In 2016, through a contract with San Diego County’s Health and Human Services Agency, Ayers created a mobile, in-home program using CREST’s treatment approach. The county’s Older Adult Council, a volunteer advisory group, had identified hoarding as a growing problem that was putting low-income seniors at risk of eviction. Funding for the program came from California’s Mental Health Services Act. Passed by voters in 2004, the act levies a 1% tax on personal income over $1 million. So far, it’s generated about $15 billion for mental health treatment and services.
Over 26 sessions – more if necessary – CREST participants work with a case manager who helps them set goals, create to-do lists and schedule tasks. Several sessions focus on strategies to improve memory and organization. After eight weeks, participants are introduced to exposure training to help them ease into the process of sorting and discarding items. If they need additional assistance, Debbie Lynn, a peer specialist who’s been through the program, will sit with them to provide emotional support and encouragement as they go through the decluttering process.
“They may think we’re going to get in there and be heavy-handed and just throw out their items,” Ayers says. “We don’t do that at all.”
Rather, the process is gradual and participants work at a pace that’s comfortable for them, Ayers says. A workbook that guides them through the program urges participants to “think of your efforts as a lifestyle change and not a ‘quick fix.'”

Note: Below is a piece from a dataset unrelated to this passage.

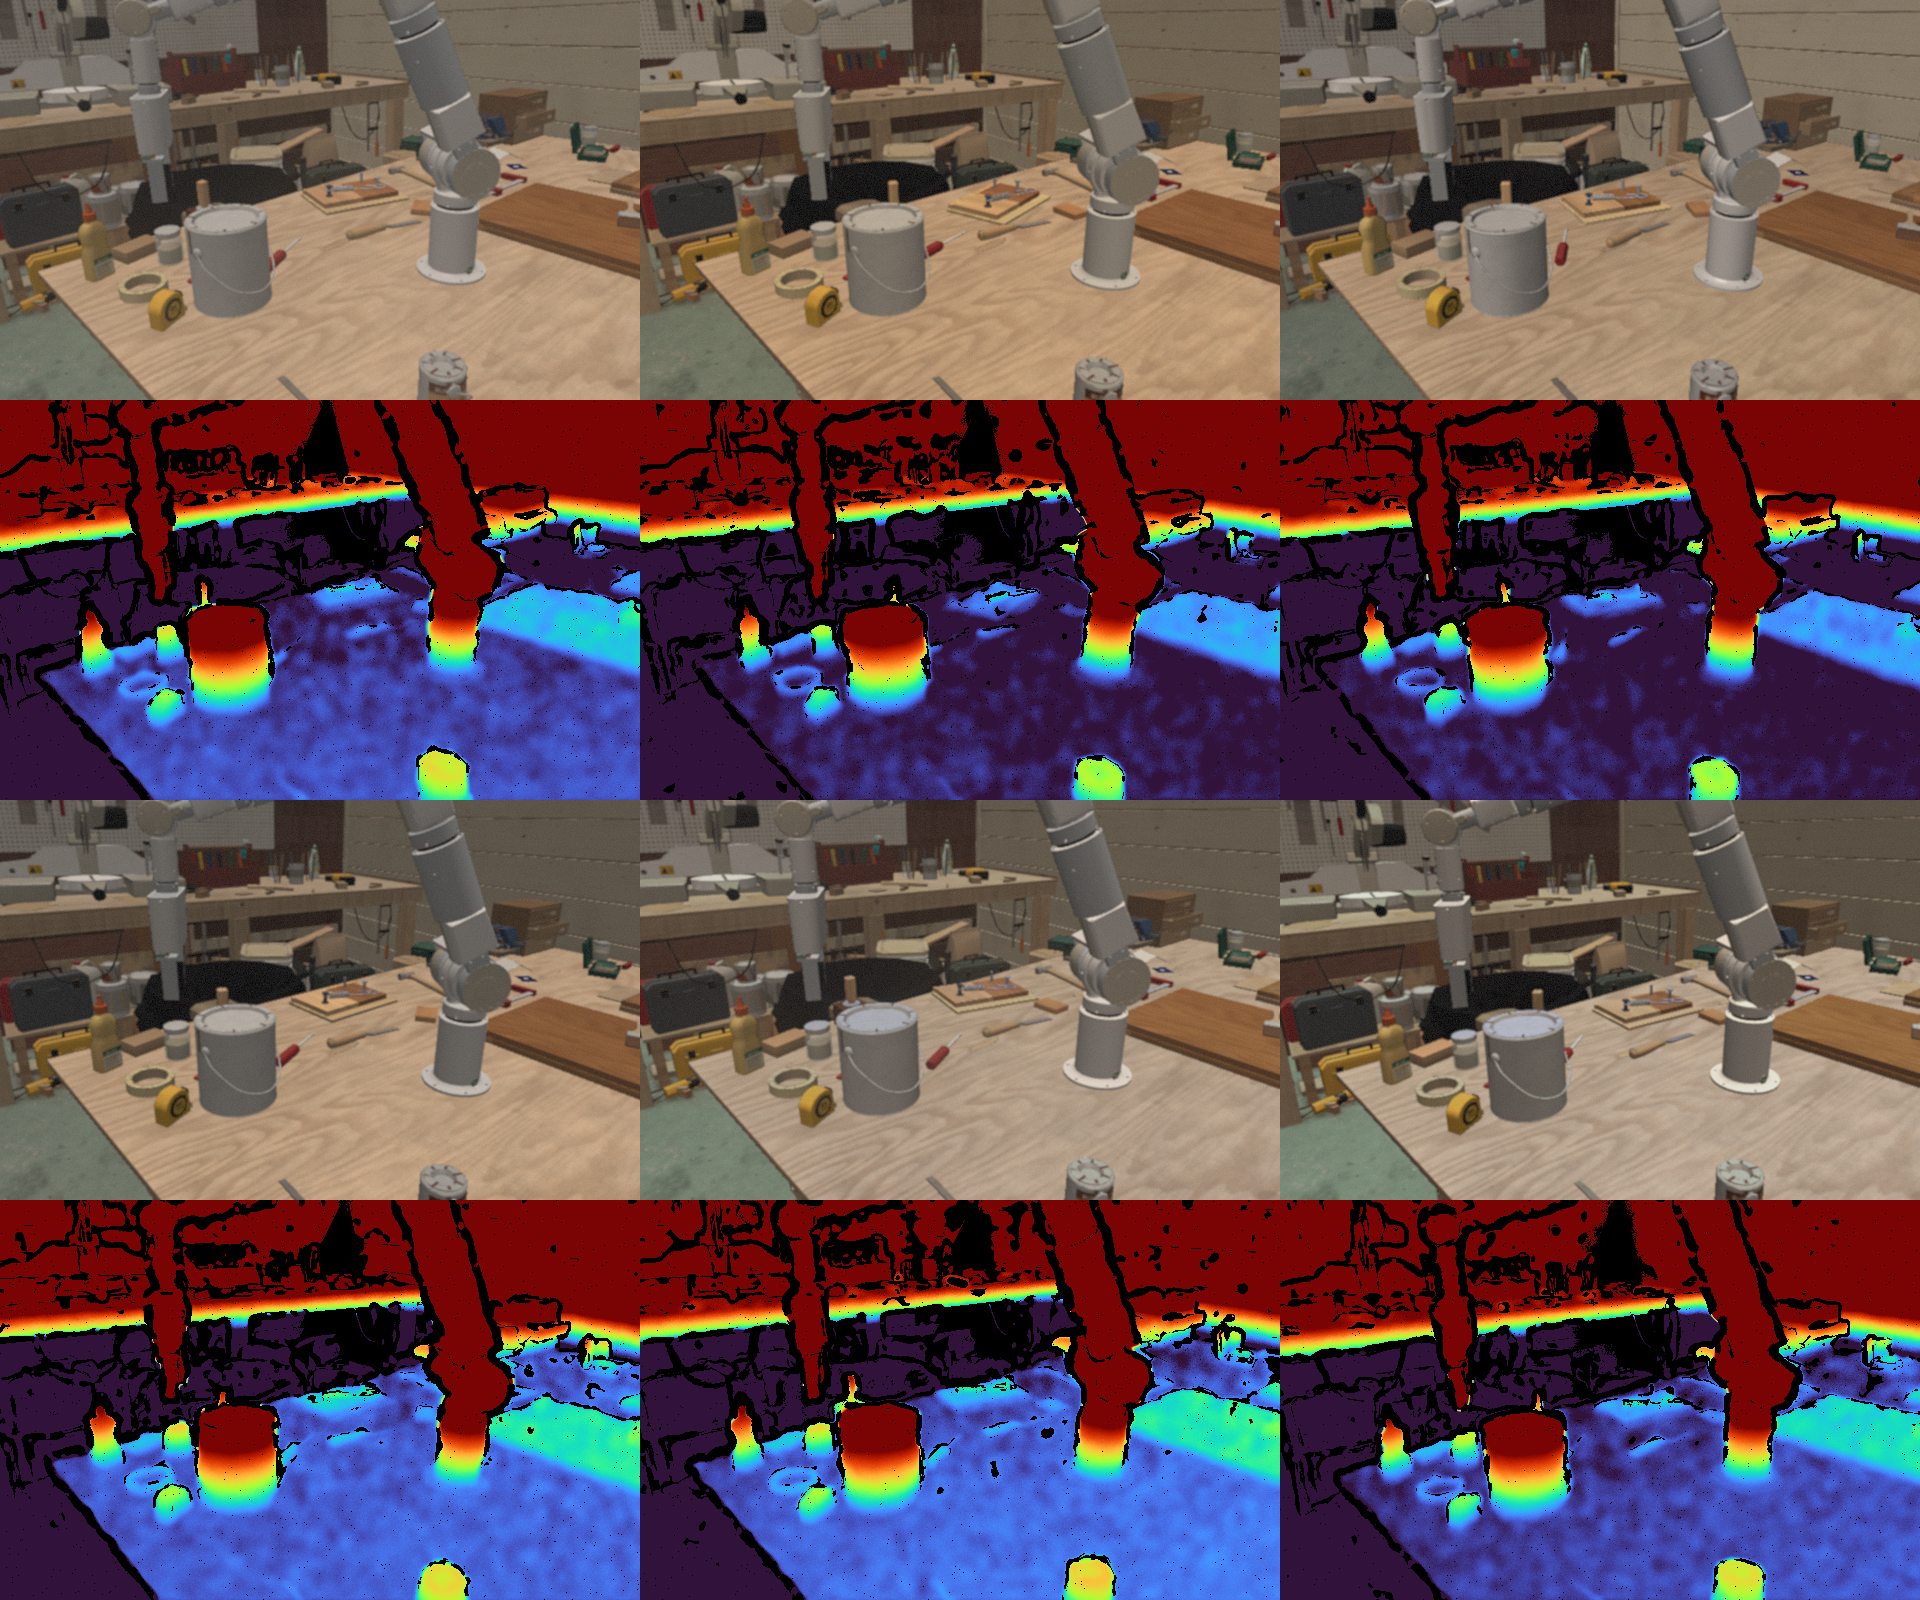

Gardening is a therapeutic activity for Wittorff. Hummingbird sculptures adorn her garden in honor of her daughter Janelle.
Data from CREST’s first two years underscores the threat hoarding poses to housing stability. Nearly two-thirds of the more than 20 initial participants reported being pressured by others – like property managers or city officials – to clean up their home or apartment. Half said they’d been homeless at some point in their lives or had not had a home of their own, and another 43% said they had nowhere to go or no plan for where to stay if they lost their current housing.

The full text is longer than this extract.